Em outra situação, começamos a gravar numa cadeia de corais de uma praia até que a maré subiu de repente e não pudemos concluir a gravação. Foi preciso voltar à mesma praia, dias depois, com a água no mesmo nível, para completar o trabalho. Caso a produção investigasse com antecedência a Tábua de Marés, como seria o correto, ficaria sabendo quais eram os melhores horários para gravar naquele local. E eu não teria um aparelho celular danificado porque estava em um bolso da bermuda, quando notei que a maré havia subido até quase a cintura.

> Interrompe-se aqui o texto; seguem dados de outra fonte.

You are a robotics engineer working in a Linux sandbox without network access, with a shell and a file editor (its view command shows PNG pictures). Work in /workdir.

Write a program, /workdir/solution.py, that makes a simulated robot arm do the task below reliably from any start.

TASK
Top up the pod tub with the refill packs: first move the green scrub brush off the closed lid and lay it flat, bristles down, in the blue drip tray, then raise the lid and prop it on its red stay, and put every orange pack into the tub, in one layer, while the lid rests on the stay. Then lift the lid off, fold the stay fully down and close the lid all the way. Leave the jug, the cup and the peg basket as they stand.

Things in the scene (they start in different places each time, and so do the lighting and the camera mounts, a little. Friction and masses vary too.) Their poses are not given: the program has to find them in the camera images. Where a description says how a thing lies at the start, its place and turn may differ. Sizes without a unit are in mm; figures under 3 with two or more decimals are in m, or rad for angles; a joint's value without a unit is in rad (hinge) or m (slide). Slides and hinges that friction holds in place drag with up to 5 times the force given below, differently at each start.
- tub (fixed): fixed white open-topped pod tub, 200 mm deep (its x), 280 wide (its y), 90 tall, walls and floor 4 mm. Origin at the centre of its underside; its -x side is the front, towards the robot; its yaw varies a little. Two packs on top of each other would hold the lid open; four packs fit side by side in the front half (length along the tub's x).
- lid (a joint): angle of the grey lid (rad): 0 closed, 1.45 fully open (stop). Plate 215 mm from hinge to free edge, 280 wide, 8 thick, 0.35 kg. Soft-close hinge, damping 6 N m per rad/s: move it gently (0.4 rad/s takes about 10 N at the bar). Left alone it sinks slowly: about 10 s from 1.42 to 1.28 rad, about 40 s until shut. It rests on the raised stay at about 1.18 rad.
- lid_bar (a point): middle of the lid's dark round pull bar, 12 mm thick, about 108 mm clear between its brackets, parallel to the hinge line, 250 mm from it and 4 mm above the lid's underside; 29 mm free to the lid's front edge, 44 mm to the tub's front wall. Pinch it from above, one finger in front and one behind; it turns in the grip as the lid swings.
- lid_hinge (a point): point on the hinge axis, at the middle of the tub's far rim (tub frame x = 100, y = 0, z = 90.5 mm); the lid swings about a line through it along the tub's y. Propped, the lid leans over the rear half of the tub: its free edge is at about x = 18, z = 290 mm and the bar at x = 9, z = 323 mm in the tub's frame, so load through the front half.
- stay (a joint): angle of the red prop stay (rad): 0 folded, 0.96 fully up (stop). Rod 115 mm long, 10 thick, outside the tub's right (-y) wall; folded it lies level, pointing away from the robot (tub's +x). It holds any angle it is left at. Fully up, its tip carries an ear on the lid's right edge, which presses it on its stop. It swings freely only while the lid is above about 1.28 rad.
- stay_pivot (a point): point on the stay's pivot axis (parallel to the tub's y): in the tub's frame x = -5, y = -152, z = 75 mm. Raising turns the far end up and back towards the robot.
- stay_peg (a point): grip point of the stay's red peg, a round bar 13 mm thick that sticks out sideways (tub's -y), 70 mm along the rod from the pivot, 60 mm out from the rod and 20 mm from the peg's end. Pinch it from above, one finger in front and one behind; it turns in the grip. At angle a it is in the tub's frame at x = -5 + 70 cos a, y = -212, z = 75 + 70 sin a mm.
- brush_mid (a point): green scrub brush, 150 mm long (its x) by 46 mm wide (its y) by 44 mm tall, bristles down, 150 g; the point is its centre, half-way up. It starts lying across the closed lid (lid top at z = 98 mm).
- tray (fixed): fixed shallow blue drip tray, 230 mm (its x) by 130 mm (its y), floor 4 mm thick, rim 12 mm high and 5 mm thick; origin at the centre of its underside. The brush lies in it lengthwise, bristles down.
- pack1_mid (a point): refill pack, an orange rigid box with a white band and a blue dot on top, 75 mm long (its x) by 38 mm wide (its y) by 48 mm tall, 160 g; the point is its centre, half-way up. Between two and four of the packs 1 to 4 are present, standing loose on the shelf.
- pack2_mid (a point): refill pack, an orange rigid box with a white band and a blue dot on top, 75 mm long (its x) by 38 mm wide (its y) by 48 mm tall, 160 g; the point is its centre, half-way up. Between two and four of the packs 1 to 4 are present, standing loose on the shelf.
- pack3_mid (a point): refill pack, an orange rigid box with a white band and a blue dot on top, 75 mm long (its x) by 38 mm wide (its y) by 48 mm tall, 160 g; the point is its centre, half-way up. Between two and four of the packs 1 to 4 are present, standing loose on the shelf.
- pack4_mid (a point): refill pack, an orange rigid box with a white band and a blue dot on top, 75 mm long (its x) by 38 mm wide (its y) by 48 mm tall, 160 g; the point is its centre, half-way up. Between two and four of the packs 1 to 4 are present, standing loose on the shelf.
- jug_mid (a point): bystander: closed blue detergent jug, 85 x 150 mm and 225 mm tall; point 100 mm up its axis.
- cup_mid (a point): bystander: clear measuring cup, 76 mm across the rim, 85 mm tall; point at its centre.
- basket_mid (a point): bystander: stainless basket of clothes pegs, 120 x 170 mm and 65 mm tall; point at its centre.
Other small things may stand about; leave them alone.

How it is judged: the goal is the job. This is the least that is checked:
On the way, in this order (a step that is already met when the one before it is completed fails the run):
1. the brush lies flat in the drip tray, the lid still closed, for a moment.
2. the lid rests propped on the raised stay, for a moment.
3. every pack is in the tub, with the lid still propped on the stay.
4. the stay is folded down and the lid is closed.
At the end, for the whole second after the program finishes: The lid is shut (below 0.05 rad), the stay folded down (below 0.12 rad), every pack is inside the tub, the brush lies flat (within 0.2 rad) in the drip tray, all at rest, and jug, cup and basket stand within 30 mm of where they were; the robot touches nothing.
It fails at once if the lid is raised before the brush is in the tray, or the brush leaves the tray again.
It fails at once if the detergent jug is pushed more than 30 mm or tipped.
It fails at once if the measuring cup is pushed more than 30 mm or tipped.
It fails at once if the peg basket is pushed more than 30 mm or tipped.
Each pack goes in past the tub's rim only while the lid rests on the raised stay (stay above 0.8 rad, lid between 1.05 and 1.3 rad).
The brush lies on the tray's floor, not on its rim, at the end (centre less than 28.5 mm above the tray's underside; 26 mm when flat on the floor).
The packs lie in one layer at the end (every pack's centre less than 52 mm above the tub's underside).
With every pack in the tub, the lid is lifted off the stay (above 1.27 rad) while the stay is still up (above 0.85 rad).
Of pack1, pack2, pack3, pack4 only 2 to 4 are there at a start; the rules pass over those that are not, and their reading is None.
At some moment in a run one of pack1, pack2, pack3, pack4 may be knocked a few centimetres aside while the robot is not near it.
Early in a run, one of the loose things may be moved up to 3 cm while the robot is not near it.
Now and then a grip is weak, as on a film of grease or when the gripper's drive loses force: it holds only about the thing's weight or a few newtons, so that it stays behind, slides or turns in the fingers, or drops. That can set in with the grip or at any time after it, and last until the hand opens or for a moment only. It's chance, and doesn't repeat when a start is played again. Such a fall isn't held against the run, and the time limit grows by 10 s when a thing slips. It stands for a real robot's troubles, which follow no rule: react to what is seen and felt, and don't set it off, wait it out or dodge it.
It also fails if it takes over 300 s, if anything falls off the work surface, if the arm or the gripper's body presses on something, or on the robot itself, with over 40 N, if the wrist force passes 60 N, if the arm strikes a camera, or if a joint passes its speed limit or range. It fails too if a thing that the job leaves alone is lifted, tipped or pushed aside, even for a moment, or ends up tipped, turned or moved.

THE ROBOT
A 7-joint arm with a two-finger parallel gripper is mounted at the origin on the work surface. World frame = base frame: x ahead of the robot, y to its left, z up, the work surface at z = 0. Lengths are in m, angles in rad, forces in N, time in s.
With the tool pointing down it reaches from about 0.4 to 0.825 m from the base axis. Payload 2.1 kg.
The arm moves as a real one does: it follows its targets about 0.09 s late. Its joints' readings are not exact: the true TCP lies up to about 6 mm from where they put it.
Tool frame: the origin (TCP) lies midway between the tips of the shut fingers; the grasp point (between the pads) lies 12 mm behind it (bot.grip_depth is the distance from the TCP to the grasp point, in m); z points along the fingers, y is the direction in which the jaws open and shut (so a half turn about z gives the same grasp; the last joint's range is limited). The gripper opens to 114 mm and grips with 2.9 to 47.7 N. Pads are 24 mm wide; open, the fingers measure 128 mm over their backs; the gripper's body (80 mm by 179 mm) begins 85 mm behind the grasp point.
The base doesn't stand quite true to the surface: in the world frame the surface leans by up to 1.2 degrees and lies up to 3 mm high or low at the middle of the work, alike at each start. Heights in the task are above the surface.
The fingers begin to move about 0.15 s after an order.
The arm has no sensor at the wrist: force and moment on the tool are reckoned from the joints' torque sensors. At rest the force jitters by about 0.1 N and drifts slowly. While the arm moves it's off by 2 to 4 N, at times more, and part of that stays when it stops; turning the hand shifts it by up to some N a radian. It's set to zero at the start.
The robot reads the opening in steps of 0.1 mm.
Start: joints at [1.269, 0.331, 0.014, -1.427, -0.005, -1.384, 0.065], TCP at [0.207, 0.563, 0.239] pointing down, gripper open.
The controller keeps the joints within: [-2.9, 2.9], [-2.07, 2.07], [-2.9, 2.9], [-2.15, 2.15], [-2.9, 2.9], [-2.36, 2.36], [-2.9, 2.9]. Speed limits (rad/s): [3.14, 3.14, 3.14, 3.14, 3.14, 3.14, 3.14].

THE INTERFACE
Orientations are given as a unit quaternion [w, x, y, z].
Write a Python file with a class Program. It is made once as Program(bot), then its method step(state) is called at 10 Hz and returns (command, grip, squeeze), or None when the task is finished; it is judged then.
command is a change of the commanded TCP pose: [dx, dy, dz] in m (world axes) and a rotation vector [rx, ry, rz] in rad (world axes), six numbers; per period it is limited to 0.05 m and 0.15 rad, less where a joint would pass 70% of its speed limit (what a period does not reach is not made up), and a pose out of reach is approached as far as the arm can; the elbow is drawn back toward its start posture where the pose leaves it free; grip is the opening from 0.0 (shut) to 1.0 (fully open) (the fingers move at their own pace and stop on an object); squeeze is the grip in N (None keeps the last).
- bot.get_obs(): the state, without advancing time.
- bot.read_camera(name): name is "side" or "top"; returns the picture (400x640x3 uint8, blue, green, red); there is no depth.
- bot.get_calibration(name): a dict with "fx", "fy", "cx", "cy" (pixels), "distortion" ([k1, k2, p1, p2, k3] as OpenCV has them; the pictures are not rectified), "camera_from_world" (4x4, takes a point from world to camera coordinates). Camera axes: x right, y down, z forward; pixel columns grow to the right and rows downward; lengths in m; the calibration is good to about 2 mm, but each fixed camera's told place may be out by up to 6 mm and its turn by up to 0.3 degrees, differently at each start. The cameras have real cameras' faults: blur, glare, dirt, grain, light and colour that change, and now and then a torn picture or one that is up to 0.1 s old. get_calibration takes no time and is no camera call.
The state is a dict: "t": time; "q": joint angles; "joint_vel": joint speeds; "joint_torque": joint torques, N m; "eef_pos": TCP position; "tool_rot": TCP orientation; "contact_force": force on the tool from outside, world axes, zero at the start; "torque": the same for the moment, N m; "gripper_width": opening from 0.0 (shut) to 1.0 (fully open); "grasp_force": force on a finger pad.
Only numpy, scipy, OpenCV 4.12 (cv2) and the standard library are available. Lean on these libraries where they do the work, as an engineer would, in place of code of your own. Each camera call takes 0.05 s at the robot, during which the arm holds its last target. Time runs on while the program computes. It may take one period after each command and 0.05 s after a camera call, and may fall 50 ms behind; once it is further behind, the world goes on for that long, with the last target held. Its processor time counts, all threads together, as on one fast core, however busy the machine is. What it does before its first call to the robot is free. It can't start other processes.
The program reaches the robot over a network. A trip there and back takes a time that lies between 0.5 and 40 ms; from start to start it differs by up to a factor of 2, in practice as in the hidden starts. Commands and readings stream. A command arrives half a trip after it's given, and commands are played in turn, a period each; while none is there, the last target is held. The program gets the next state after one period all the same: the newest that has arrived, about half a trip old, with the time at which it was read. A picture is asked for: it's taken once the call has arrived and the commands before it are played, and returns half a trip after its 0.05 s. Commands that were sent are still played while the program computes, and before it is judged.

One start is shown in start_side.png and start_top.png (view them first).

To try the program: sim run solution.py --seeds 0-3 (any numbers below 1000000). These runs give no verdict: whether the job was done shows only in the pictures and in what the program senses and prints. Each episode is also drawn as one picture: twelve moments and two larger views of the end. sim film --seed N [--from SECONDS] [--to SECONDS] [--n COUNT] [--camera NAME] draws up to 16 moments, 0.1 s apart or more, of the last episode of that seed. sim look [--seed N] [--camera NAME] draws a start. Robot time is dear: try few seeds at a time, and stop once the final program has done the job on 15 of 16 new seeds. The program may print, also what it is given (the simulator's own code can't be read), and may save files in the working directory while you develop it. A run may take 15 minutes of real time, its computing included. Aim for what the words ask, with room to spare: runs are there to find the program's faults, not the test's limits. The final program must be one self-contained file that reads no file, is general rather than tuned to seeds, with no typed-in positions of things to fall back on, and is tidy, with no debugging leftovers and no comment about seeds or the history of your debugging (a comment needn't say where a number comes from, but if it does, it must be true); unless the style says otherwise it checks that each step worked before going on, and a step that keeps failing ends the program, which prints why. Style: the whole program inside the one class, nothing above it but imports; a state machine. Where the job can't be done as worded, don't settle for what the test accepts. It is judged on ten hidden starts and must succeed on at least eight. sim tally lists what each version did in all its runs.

A minha participação neste projeto não me afastou da linguagem documentária e de sua abertura para o acontecimento, para a indeterminação do transcorrer da tomada. Ao invés de ser dominado pelo formato, resolvi buscar aprender, a partir de um exercício constante desse formato audiovisual.
A partir daí, realizei um documentário sobre o processo criativo em torno da produção audiovisual, no qual os imprevistos de gravação, na medida do possível, foram incorporados à narrativa fílmica. Em outro documentário, um projeto mais recente, em fase de produção, analiso a mise en scène no cinema documentário e seus arranjos na narrativa, a partir da utilização de elementos e recursos oferecidos pela linguagem cinematográfica e audiovisual, e, sobretudo, e pela intensidade do encontro entre cineasta e pessoas filmadas, levando-se em consideração as circunstâncias da tomada, a partir da expressão de seus corpos “atuantes”, dentro e fora de cena, no plano da imagem.
E quanto mais a gente aprende com as experiências, mais a gente compreende que está só começando.